Vermelho, de mão no bolso, obedeci à intimação, de costas para as meninas, olhar fixo no quadro negro. A pedagoga, coxuda e implacável, fria como navalha:
– Senhor Cristaldo, vire-se para seus colegas.
Mais o golpe de misericórdia:
– E por favor, senhor Cristaldo, tire as mãos do bolso.
Saudades daquela professora! Sempre fui bom em biologia, que aula dela eu não perdia.

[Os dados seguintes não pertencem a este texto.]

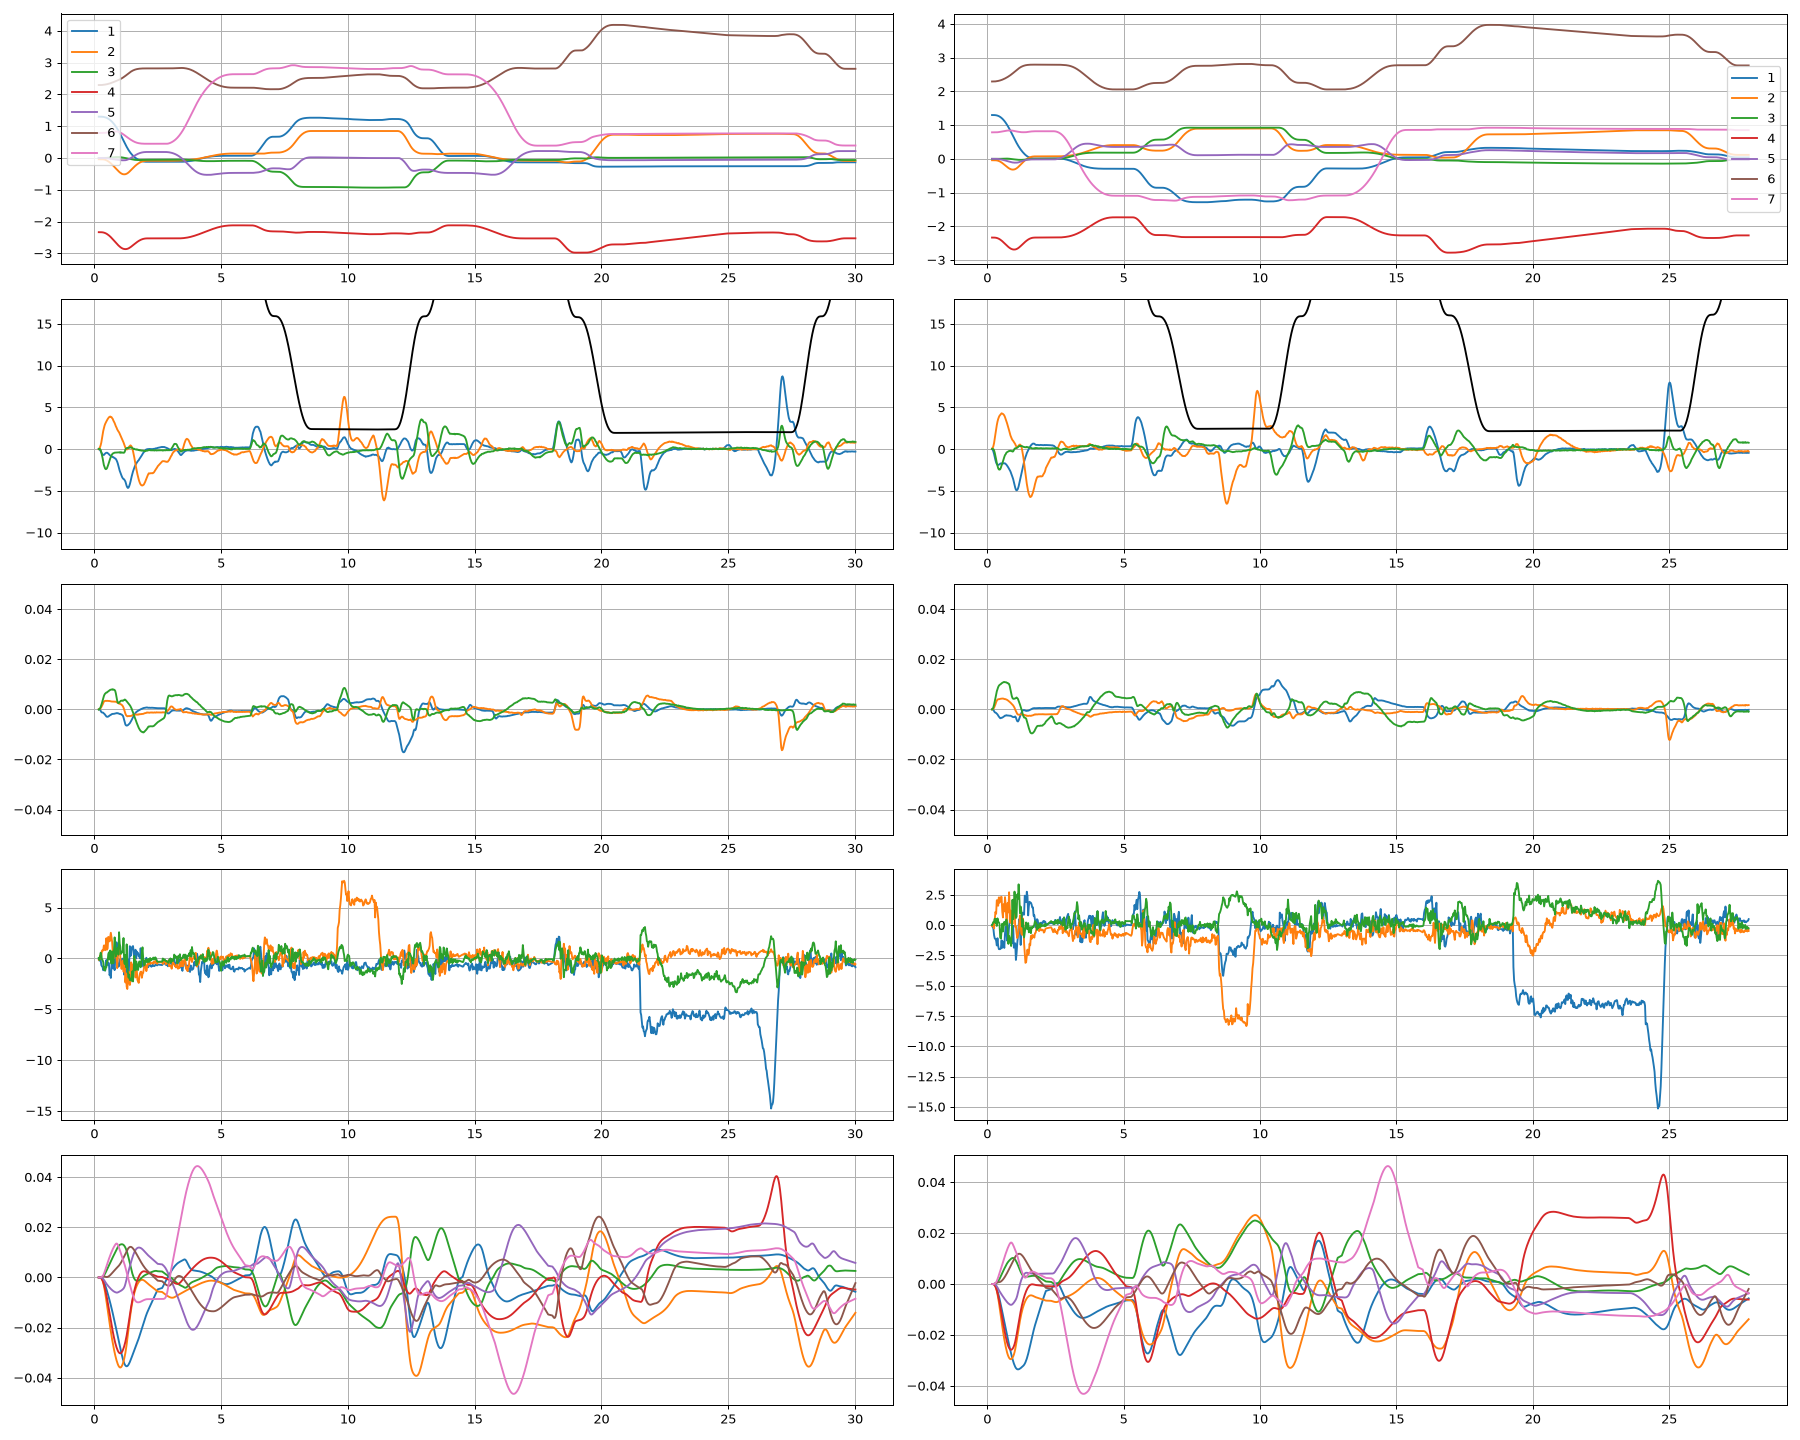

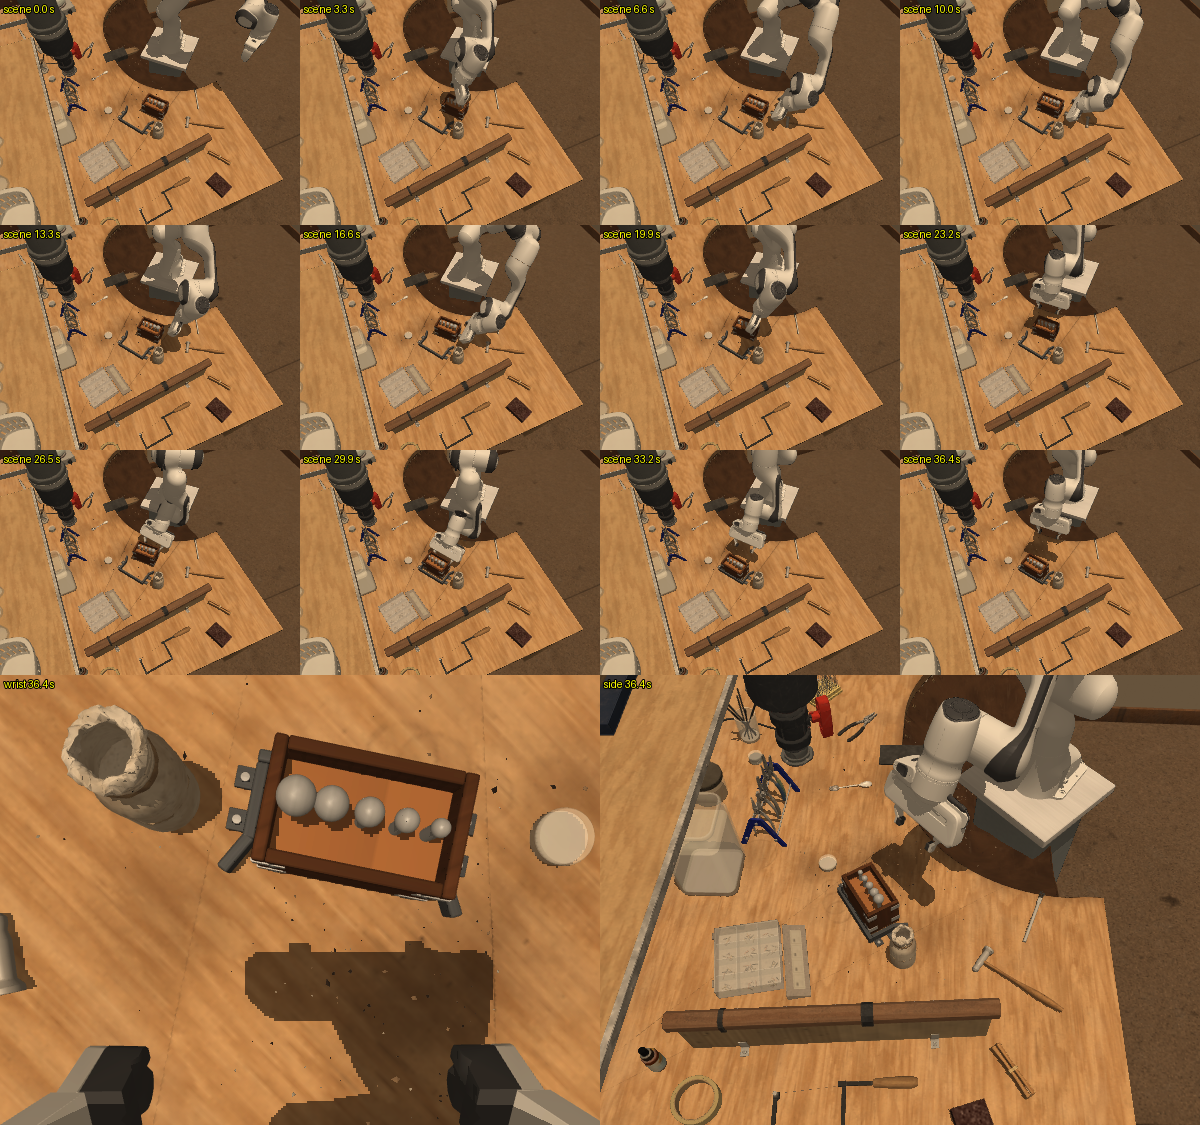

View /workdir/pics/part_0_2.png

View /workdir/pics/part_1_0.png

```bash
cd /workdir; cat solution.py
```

Padre Lourenço, professor de inglês, por várias semanas nos lavou a alma. Mal havia chegado da Holanda, a turma inventou de chamá-lo de Padre Bicha. Se com pertinência, não sei. Sem conhecer nada de português, cada vez que entrava na aula era saudado com um sonoro "Padre Biiiicha!" Julgando que se tratava de um apelido carinhoso, ria feliz e sacudia as mãos juntas sobre a cabeça, como um atleta ao celebrar um gol. Pelo menos até o dia em que conheceu melhor as nuanças do português. O homem entrou na aula vermelho, o rosto entumecido pelo sangue. Nossa tradicional saudação ficou na garganta. Foram duros os meses pela frente.

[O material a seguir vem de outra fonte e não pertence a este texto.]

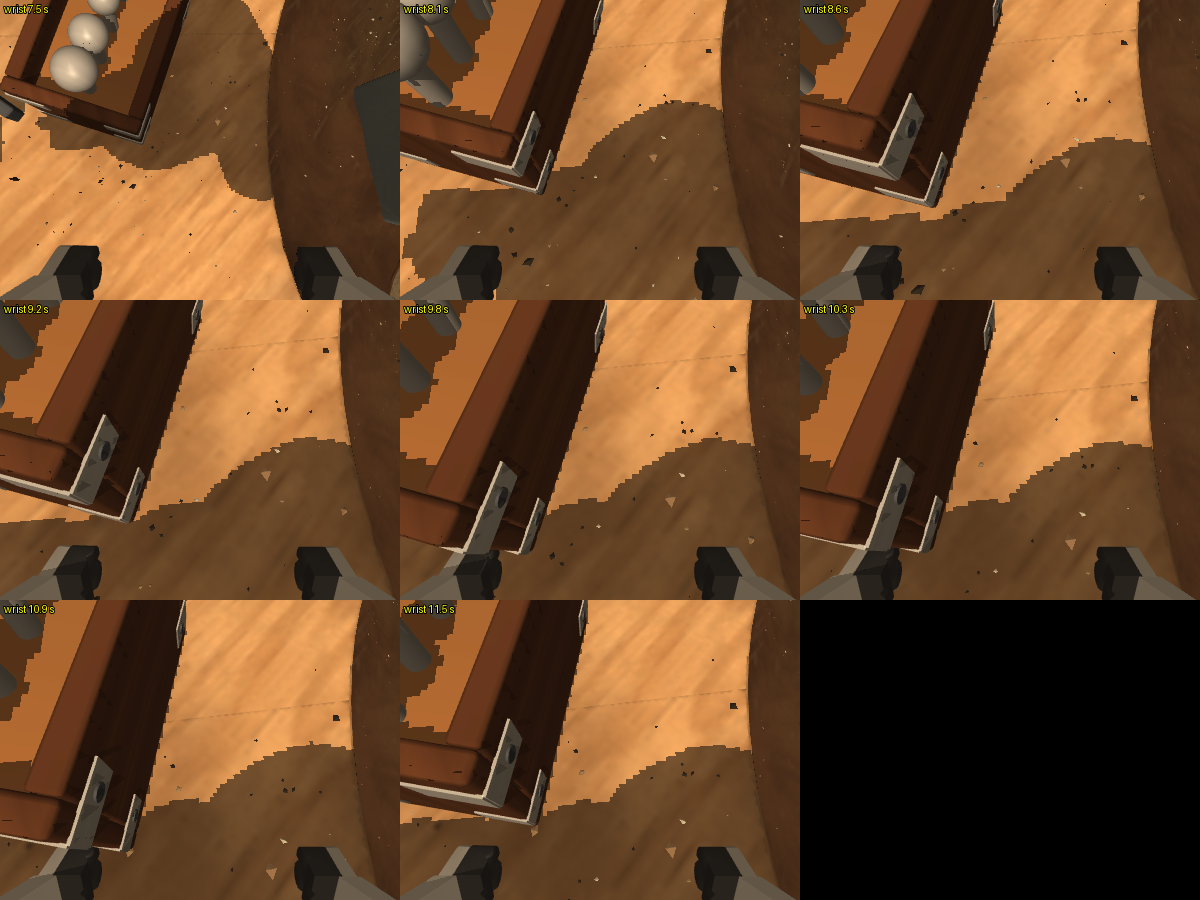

A experiência de colégio masculino só serviu para realçar a importância da presença feminina. Mesmo hoje, dou meia volta se ao entrar em um bar vejo um clube exclusivo de machos. Meus – como direi? – companheiros de sexo são em geral abomináveis quando reunidos longe do olhar feminino. A presença de uma mulher – pode ser a cozinheira do boteco – ameniza qualquer ambiente e faz com que os machos mantenham uma certa postura civilizada.